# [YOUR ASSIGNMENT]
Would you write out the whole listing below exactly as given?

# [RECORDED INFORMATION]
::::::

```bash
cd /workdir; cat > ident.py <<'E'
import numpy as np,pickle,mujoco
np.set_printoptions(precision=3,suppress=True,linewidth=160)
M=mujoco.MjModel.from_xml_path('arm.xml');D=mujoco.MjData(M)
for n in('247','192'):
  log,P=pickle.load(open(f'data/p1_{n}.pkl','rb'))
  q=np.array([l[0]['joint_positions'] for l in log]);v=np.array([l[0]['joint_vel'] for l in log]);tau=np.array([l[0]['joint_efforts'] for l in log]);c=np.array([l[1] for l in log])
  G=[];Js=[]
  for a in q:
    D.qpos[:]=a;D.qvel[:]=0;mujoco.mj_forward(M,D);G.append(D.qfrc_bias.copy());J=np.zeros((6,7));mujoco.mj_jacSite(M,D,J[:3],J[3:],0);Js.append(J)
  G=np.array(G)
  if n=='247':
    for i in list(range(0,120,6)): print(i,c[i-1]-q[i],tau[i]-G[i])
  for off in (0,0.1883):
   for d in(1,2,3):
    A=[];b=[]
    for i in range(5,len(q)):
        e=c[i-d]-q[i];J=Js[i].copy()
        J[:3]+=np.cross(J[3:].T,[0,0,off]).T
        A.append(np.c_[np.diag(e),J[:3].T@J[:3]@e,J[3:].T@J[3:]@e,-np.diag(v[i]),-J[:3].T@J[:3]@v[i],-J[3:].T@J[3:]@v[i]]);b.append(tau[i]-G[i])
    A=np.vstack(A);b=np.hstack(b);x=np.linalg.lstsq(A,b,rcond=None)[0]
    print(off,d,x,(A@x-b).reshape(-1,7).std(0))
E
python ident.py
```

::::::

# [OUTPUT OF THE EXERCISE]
```bash
cd /workdir; cat > ident.py <<'E'
import numpy as np,pickle,mujoco
np.set_printoptions(precision=3,suppress=True,linewidth=160)
M=mujoco.MjModel.from_xml_path('arm.xml');D=mujoco.MjData(M)
for n in('247','192'):
  log,P=pickle.load(open(f'data/p1_{n}.pkl','rb'))
  q=np.array([l[0]['joint_positions'] for l in log]);v=np.array([l[0]['joint_vel'] for l in log]);tau=np.array([l[0]['joint_efforts'] for l in log]);c=np.array([l[1] for l in log])
  G=[];Js=[]
  for a in q:
    D.qpos[:]=a;D.qvel[:]=0;mujoco.mj_forward(M,D);G.append(D.qfrc_bias.copy());J=np.zeros((6,7));mujoco.mj_jacSite(M,D,J[:3],J[3:],0);Js.append(J)
  G=np.array(G)
  if n=='247':
    for i in list(range(0,120,6)): print(i,c[i-1]-q[i],tau[i]-G[i])
  for off in (0,0.1883):
   for d in(1,2,3):
    A=[];b=[]
    for i in range(5,len(q)):
        e=c[i-d]-q[i];J=Js[i].copy()
        J[:3]+=np.cross(J[3:].T,[0,0,off]).T
        A.append(np.c_[np.diag(e),J[:3].T@J[:3]@e,J[3:].T@J[3:]@e,-np.diag(v[i]),-J[:3].T@J[:3]@v[i],-J[3:].T@J[3:]@v[i]]);b.append(tau[i]-G[i])
    A=np.vstack(A);b=np.hstack(b);x=np.linalg.lstsq(A,b,rcond=None)[0]
    print(off,d,x,(A@x-b).reshape(-1,7).std(0))
E
python ident.py
```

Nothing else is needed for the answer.